当プロジェクトが問題視している野生動物の有害駆除の実態はあまり知られていないと思います。

エゾシカの例で少しご紹介いたしますと、作物被害や自然植生の食害に伴って、銃やくくり罠で捕獲するものが多く、目的はあくまで農林業の被害を緩和する目的で行われます(そのため残滓が活用されにくいのは前回申し上げた通りです)。

北海道では有害駆除が年間行われている場所が多く、猟友会が一斉駆除をおこなうこともあります。散発的な駆除よりも一斉駆除の方が回収効率が良いためです。

例えば今頃の時期、3月くらいの時期に捕獲されるシカは痩せており、利用をするにも食肉にはできないものがほとんどです。処理場への搬入もできないため、回収処理業者(ペットフード販売事業者)が、当日の捕獲状況を確認したうえで現地に向かうことになります。北海道の原野で、長距離移動を伴う回収になるため、捕獲数が少ないと損失が出ます。では一斉捕獲でどのくらいの効果があるのか、2012年の実際の数値で見ていただくと、以下のような結果です。

2012年

 

A市(国有林、原野、)2月~3月の6日間(各日曜日)

捕獲頭数計191頭:捕獲従事者数のべ202名

 

B市(国有林、民有林、原野、保護区)1月~3月の23日間

捕獲頭数計142頭:捕獲従事者数のべ292名

有害対策であるため費用対効果はあまり問題視されませんが、1人あたり一日1万円の日当でこれをやるとしたら、A市の場合1頭当たり10,526円、B市の場合20,408円の人件費となります。食肉、ペットフード原料で有効活用しようとすれば、この他に加工、輸送搬入のコストがかかります。

 

駆除に関する契約は市と猟友会で行われており、委託料も払われますが、実際は山林から運び出して内臓摘出や部位別の仕分けを行わなければなりません。また、現地で内臓摘出まで行わなければペットフードにも利用できない場合があります。利用できない場合はA市では埋設、B市では焼却処分(どちらも生ゴミ扱い)となってしまいます。

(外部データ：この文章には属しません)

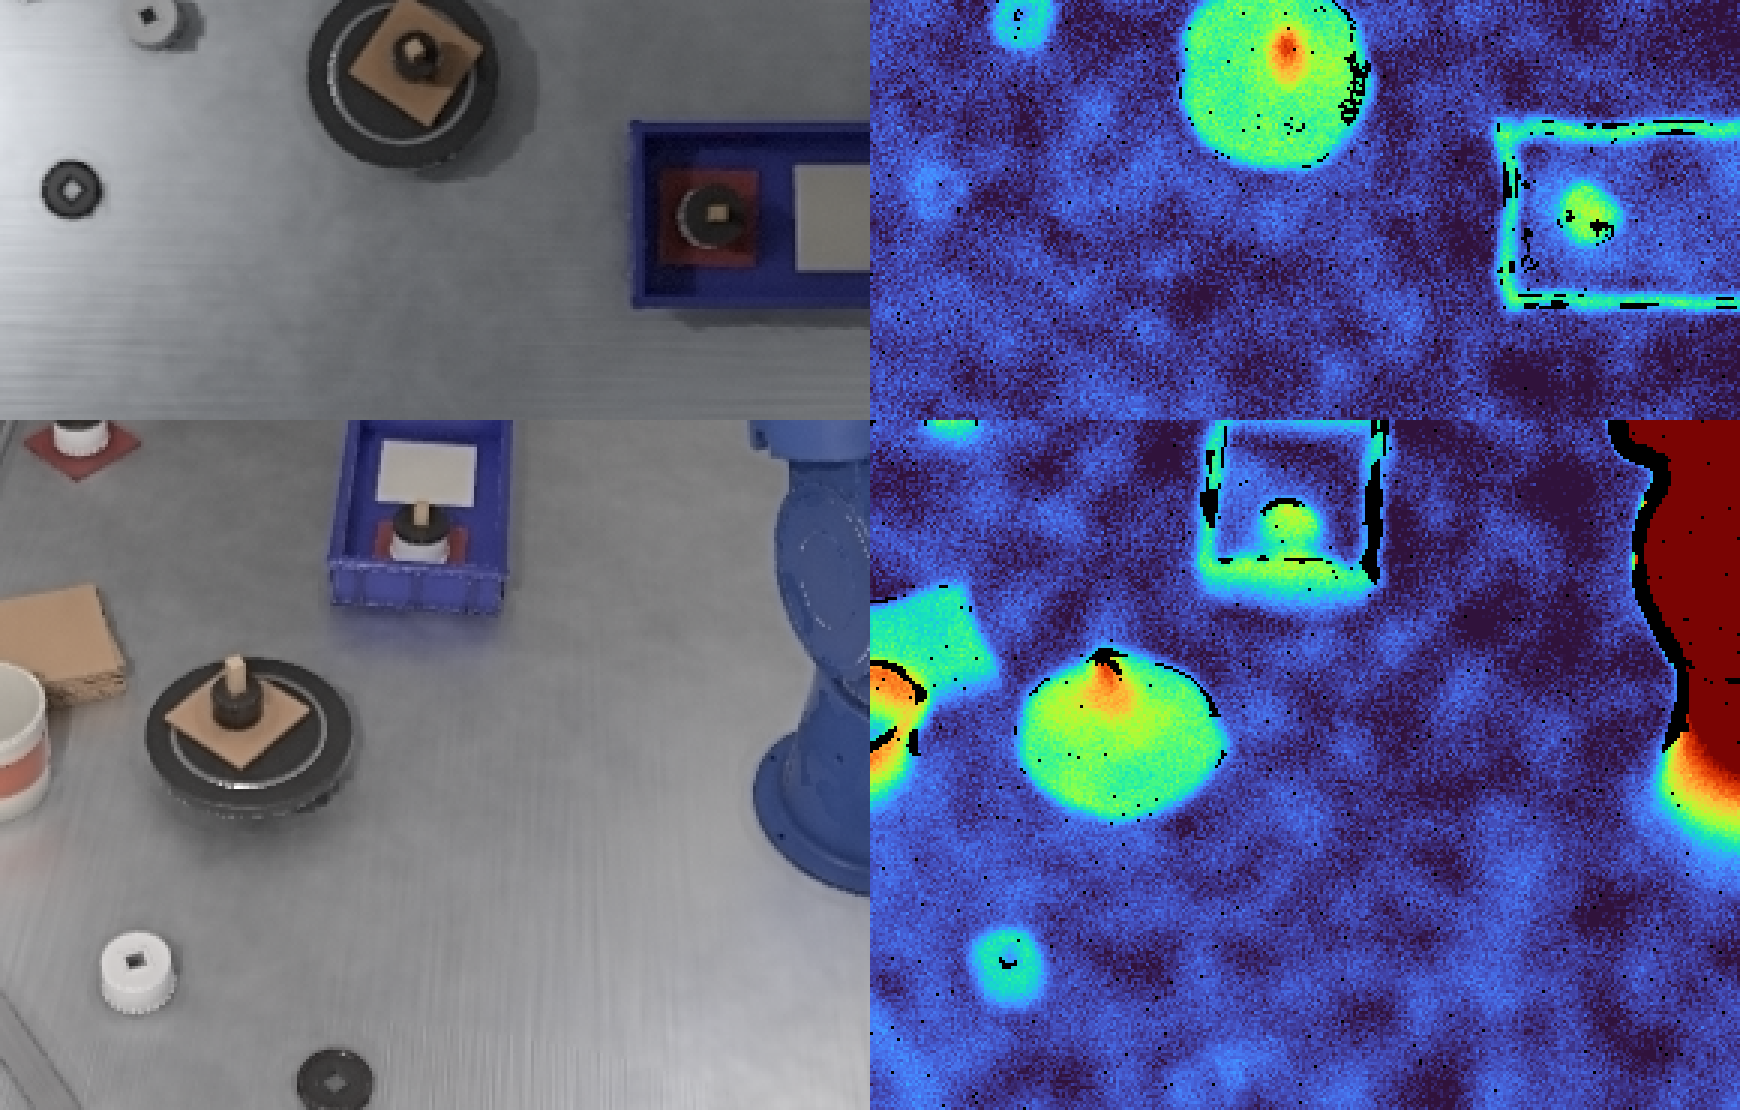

NPO法人北海道自然資源活用機構では、銃による有害駆除の仕組み自体は今後持続が難しいと考えていますが、こうした有害駆除で捕獲されたシカも、できるかぎり無駄にせず利用までこぎつけるべく、業者間の仲介や協力費の提供をしてきました。
 

今回紹介した例で言えば、B市の捕獲効率では明らかに採算割れとなり、税金を投入し続けるか、投入しても業者の協力が得られないことが明らかになっています。最低でもA市の捕獲効率くらいの数字は出せないと持続的にならないというところです。一斉捕獲でこういう状況なので、散発的な駆除では処理できないのは明らかなのです。

NPO法人北海道自然資源活用機構で構築しつつあるしくみは、鹿の食性(塩分などミネラル要求)の研究、分析から広域のシカをピンポイントで集め、生体捕獲するしくみです。ローコストで捕獲効率が高く、持続できるしくみです。